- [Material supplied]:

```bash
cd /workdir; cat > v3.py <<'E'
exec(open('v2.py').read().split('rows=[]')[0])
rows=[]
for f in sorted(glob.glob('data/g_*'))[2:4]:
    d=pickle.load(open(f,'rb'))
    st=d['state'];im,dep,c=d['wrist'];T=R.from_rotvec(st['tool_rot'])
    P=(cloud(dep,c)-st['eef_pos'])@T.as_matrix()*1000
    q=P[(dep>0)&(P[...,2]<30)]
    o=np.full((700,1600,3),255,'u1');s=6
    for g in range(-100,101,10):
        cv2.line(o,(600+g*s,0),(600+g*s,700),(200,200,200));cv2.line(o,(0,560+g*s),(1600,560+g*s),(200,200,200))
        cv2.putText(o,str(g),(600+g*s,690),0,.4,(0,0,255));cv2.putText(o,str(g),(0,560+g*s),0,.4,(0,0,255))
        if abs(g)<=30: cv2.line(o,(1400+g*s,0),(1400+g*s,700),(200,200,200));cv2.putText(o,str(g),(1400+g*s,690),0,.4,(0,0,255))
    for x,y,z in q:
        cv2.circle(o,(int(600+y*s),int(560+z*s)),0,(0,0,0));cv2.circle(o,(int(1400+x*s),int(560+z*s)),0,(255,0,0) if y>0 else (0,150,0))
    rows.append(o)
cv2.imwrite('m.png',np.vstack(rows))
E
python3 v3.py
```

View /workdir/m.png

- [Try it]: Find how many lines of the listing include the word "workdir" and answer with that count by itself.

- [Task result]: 2